Life was difficult there, with one meal a day and not enough water. But there was a school, which he loved. He learned English and Swahili and graduated with top marks.

Unable to pay for college, he took a job in 2005 teaching in the camp as he applied for scholarships to Kenyan and Sudanese universities. Another teacher told him about Banaa, and he filled out the application.

One night in May, DeFlavio called him on the telephone in the hut where Deng lived with other men to tell him he had won. "I started jumping around and around. People wondered what had become of me -- was I mad?" he said. When he explained, they joined the dance.

Still, it wasn't easy getting to the United States. He had no passport or identity card that would allow him to get a student visa. From afar, the Banaa students spent the summer scrambling to help unravel bureaucracies and waking in the middle of the night in a panic to wire money. The day before he was to leave Nairobi, he got clearance from the Department of Homeland Security and the approvals for his visa. It all happened so close to his departure that his few belongings were still at the refugee camp, and he had no time to go back to say goodbye to his family and friends. He spoke to his mother by phone, and she warned him, "Don't get lost in the world, in America."

* * *

He arrived in the United States the next night with just a suit and a small paper bag with tiny black-and-white passport photos of his family, a worn plastic photo album and a few books.

He wanted to see the White House and the Capitol right away, and Zorn and DeFlavio drove him around the monuments that night. They talked about the political conventions that were going on then: He was fascinated, not only because he knows that the next U.S. president could have tremendous impact on Sudan, but because he wants to experience firsthand how elections work and how democratic societies operate.

He is studying Arabic because he realizes that if he wants to effect change, he has to learn the language of those in power. He said economics is important because he believes competition for resources is one of the main causes of fighting in Sudan, and sociology will help him understand how to strengthen societies. He realizes he will be returning to a homeland that he has not known since childhood and will have much to learn.

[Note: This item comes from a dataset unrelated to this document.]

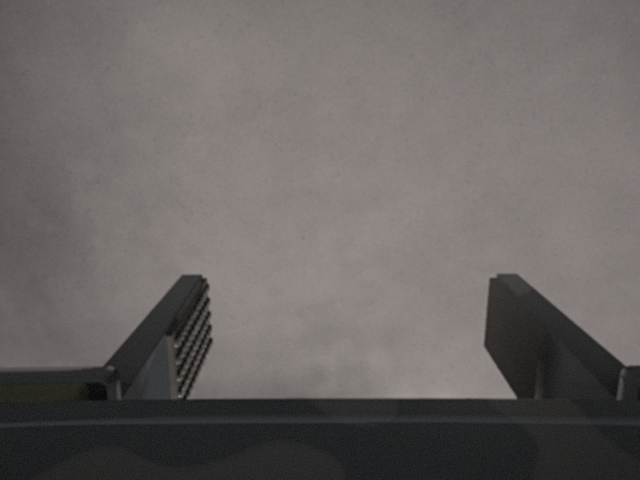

He's not worried about the academics; he's determined to excel. What will be trickier will be to learn about American culture.

Before Zorn and DeFlavio leave -- they graduated in the spring and will move abroad this fall, Zorn on a Fulbright grant and DeFlavio to work in an African hospital -- they are spending long days showing him around, explaining things such as how to use the dorm washing machines (which includes swiping an ID card and punching in a code to select a machine), why chicken tenders don't look like chickens and how to open, lock and unlock all the different kinds of doors on campus.

Deng said he was surprised that a woman spoke at the convocation, just as men had done. And he was shocked by the clothing. "Some people, they seem as if they are just wearing underwear, and they are moving around the street," he said.

His biggest worry is his family. He has no money to travel or call home, and he doesn't know what will happen to his mother, who had relied on his meager income.

He has been studying until long after midnight every night, his roommate said. And Deng said he remains in awe that he's really here. "It's wonderful. It's clean. It's quiet. It smells good. I just enjoy walking around."

When a student asked him how he would change the government in Sudan without getting sent to jail, he answered, "I could be put in jail, but that would not be the end of it, because other people could see me doing what I was doing. . . . You allow them to see that what you are doing is not only for yourself, but for all the people."